A big jump in the price of oranges and orange juice is expected in the wake of severe freezing weather that tonight gripped Florida's normally temperate citrus belt for the second evening in a row.

Temperatures were expected to drop into the teens again in the central and northern parts of Florida which produce 80 per cent of the country's total orange crop and supply an estimated 95 per cent of the fruit that goes into orange juice and concentrate.

While a spokesman for the Florida Citrus Mutual, a group representing 16,000 growers, said there was "every likelihood" that damage could reach 30 per cent of the crop as it did in 1962 when a similar freeze hit, other experts said it would take several days before the extent of crop loss could be pinpointed.

Today several major processors of orange juice, including Tropicana and Coca Cola's Minute Maid unit, announced they had temporarily stopped taking new orders as they assessed their inventories of concentrate and waited for damage reports.

And the Florida Citrus Commission, which just last week unveiled a major new promotional campaign to boost orange juice consumption because the prospects of another record crop bad caused prices to plumment to their losest levels since 1970, hastily withdrew $3.1 million in newspaper and television advertising extolling Florida orange juice.

Futures contracts for orange juice concentrate quickly moved up the allowable one day limit of three cents per pound on the New York Cotton Exchange again today, but there were few sellers and 3300 purchase bids, were unsatisfied at the close.

The price of the near contract on the commodity exchange rose to 48.4 cents per pound of orange concentrate and was expected to continue rising for the next few days, depending on how much damage has been sustained. Some commodity analysts predicted that the price eventually could top the record 75 cents recorded at the end of 1968 if it turns out that more than 30 per cent if the crop is lost.

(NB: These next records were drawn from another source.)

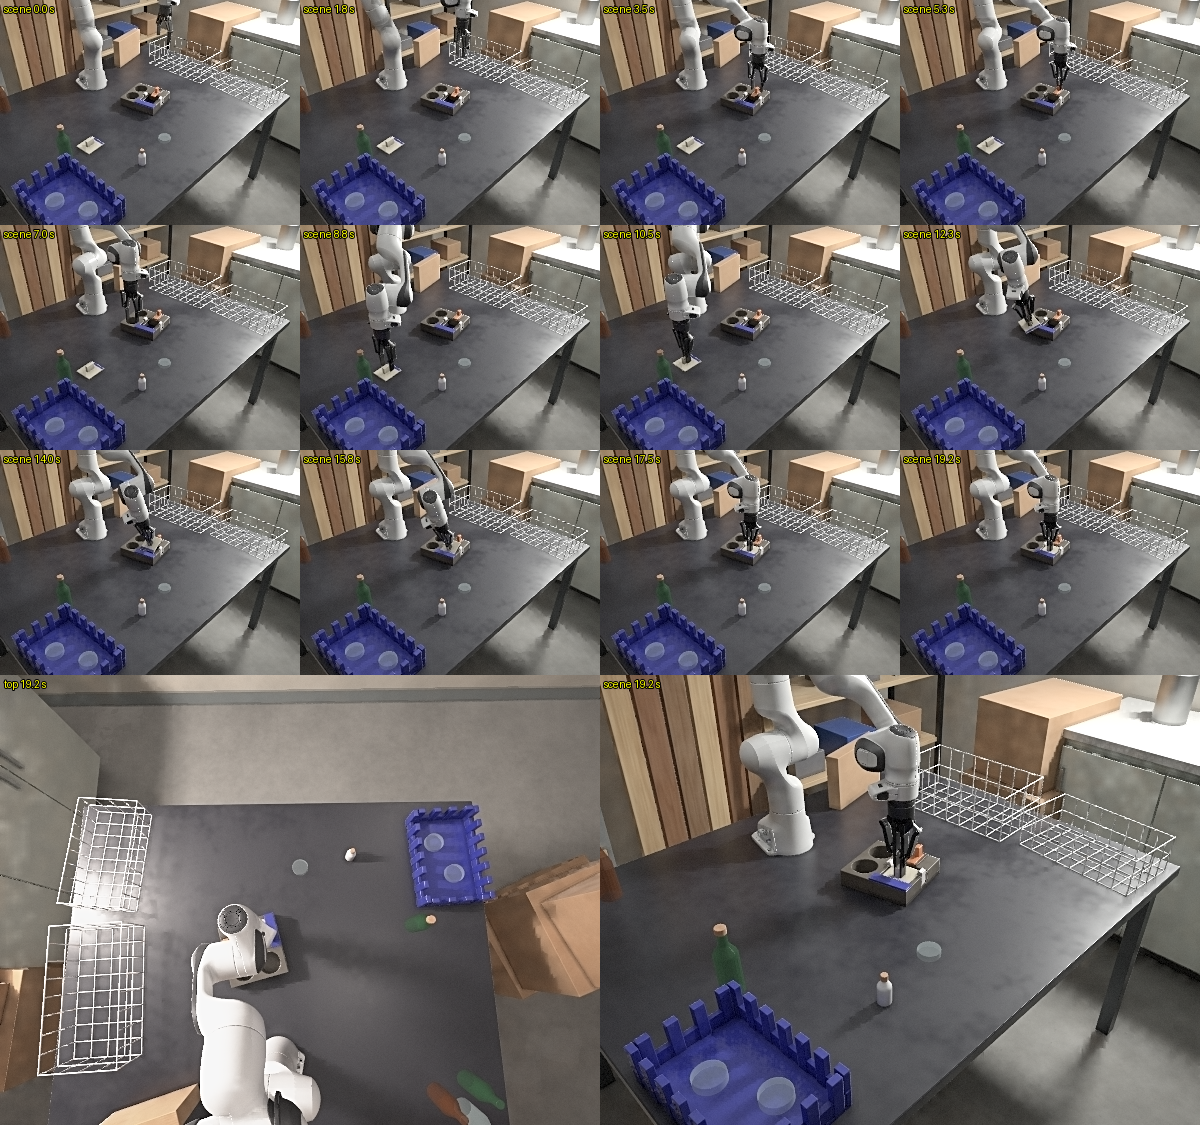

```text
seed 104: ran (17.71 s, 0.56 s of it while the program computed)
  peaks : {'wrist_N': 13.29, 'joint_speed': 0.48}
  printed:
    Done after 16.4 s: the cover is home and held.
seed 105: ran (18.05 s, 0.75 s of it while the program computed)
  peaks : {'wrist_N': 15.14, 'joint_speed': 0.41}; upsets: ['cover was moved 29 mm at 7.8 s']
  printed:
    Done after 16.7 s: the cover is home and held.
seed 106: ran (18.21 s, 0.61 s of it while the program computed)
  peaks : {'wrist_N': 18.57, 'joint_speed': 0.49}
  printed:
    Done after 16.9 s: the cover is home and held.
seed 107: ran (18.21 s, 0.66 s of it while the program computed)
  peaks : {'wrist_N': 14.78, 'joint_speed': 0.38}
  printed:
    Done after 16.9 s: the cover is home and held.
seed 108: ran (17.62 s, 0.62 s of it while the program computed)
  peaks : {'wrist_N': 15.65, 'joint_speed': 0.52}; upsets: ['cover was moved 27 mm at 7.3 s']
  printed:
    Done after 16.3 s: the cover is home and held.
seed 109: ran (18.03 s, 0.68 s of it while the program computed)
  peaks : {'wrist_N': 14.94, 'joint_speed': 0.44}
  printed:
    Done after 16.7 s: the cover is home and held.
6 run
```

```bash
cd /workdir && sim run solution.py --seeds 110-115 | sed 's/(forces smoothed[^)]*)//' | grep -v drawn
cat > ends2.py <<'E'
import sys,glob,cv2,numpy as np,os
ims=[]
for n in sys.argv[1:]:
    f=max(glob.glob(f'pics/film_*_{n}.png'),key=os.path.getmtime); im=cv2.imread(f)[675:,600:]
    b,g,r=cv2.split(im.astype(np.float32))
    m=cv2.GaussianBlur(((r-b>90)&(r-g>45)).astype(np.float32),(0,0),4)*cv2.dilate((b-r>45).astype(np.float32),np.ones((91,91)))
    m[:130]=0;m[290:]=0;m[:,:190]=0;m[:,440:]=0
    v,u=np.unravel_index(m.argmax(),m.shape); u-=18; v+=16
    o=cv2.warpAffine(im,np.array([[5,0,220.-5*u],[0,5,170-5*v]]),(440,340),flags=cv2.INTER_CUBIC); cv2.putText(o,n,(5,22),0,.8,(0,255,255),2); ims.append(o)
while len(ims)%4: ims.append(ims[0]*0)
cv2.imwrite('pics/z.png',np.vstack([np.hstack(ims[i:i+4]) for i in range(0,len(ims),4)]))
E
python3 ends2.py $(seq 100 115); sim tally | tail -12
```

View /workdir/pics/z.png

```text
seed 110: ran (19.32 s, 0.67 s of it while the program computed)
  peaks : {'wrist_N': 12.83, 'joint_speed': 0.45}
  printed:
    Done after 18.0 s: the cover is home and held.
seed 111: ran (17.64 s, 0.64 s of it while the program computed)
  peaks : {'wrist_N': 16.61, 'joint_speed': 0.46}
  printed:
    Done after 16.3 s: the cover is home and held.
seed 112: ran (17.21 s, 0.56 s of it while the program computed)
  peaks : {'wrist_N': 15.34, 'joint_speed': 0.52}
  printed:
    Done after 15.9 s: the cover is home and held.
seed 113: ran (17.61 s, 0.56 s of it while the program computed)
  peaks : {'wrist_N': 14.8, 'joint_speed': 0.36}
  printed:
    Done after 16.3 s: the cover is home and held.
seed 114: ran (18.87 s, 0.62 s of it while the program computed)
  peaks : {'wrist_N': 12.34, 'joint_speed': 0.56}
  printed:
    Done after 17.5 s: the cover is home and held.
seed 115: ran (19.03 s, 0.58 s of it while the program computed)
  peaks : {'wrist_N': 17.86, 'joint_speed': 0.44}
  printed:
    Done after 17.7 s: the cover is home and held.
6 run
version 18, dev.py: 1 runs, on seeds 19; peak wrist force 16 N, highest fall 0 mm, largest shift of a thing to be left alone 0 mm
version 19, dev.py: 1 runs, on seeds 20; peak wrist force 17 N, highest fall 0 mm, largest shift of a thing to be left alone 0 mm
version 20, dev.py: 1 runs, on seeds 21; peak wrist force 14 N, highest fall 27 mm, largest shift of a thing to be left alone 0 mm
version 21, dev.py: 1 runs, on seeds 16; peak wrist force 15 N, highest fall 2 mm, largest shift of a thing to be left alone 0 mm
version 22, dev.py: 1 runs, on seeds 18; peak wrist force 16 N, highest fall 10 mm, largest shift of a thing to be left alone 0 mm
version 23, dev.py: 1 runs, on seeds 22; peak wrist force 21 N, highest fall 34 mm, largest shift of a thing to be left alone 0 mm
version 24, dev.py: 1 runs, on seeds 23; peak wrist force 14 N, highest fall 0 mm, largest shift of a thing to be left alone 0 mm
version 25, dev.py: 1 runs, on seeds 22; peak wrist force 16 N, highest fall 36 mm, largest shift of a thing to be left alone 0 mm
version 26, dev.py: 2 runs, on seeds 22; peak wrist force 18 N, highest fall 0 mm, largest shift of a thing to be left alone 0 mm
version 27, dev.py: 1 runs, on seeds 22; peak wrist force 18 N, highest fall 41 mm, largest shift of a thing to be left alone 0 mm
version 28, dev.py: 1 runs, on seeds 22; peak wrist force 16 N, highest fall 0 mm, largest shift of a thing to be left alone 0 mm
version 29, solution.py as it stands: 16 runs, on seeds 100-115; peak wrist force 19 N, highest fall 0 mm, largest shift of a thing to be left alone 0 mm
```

Ironically, orange juice futures price had dropped a current contract lows of 37.5 cents a pound only a week ago after the Department of Agriculture released a report predicting a Florida orange harvest of 219 million boxes, up a hefty 18 per cent over the previous 12 months which was also a record year.

While the prices of many food commodities like sugar, wheat, vegetable oil and, most recently, coffee have soared in recent times, year after year of record corps have made oranges one of the few remaining real food bargains left for consumers. And fresh orange juice has been selling for less than equivalent volumes of soft drinks or most other beverages.

Facing what appeared to be a glut, orange juice processors instituted special promotional prices for concentrate last month. And many grocery chains up to today have been featuring special on orange juice concentrate of six 8 oz. cans for $1, or about 17 cents for a can.

Now, with the freeze, market observers today said that the price of a 6 oz. can, which becomes one-and-one-half pints of juice when water is added, will probably rise to 25 cents or perhaps even 30 cents.

Managers of several local supermarkets, interviewed late yesterday, said they had orange juice supplies that would last from a few days to two weeks.

A spokesman for Giant Food, Inc., one of the two largest food chains in metropolitan Washington, said there was no shortage of orange juice products yesterday. He noted that during a similar freeze period in 1962, processors had withheld their products for several days to assess damage but without any subsequent impact in terms of higher consumer prices.

Prices for fresh oranges were meanwhile hiked between 15 and 25 per cent today by Sealed Sweet Growers, a major shipper of fresh citrus based in Tampa, Fla., and these increases were expected to spread quickly.

Expectations were that tonight's freeze would do more damage than that of the previous evening because temperatures did not rise much above freezing in central Florida during the day, and the onset of the freeze was anticipated to be earlier and the duration longer.

However, the record cold weather front that has swept through most of the East and South during the last few days is not very wide at the point it crosses Florida and weather forecasters say that more normal temperatures will return by Friday.

Harry Whittaker, a statistican in Florida's Department of Agriculture cautioned that despite what looked like a pretty bad frost, said it was "extremely premature" to make damage estimates based on past experience.

"It is extremely difficult to equate this with prior freezes because the physical conditions are different," said Whittaker. "The tree conditions are much better now than in prior freezes, the soil mositure is superb and the condition of fruit on the trees is very mature and firm," he added, noting that about 20 per cent of this year's crop had already been harvested.

Estimates of actual losses from the freeze will have to wait until several days after the cold weather passes and samples are taken to see how much dehydration has occurred as a result. Even though an orange partially loses moisture as a result of the freezing weather, one analyst pointed out that it still may be possible to salvage it for use in juice concentrates where quality standards are not as high.